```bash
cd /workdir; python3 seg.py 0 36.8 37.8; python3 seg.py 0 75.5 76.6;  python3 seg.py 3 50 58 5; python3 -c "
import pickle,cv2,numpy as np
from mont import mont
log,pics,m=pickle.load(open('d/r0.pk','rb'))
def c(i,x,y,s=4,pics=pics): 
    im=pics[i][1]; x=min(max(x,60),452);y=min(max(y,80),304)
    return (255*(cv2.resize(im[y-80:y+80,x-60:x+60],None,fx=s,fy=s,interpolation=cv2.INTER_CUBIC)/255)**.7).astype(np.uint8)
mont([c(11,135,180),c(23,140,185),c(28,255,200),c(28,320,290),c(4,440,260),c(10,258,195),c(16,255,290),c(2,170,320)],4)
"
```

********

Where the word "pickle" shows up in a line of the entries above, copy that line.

import pickle,cv2,numpy as np
log,pics,m=pickle.load(open('d/r0.pk','rb'))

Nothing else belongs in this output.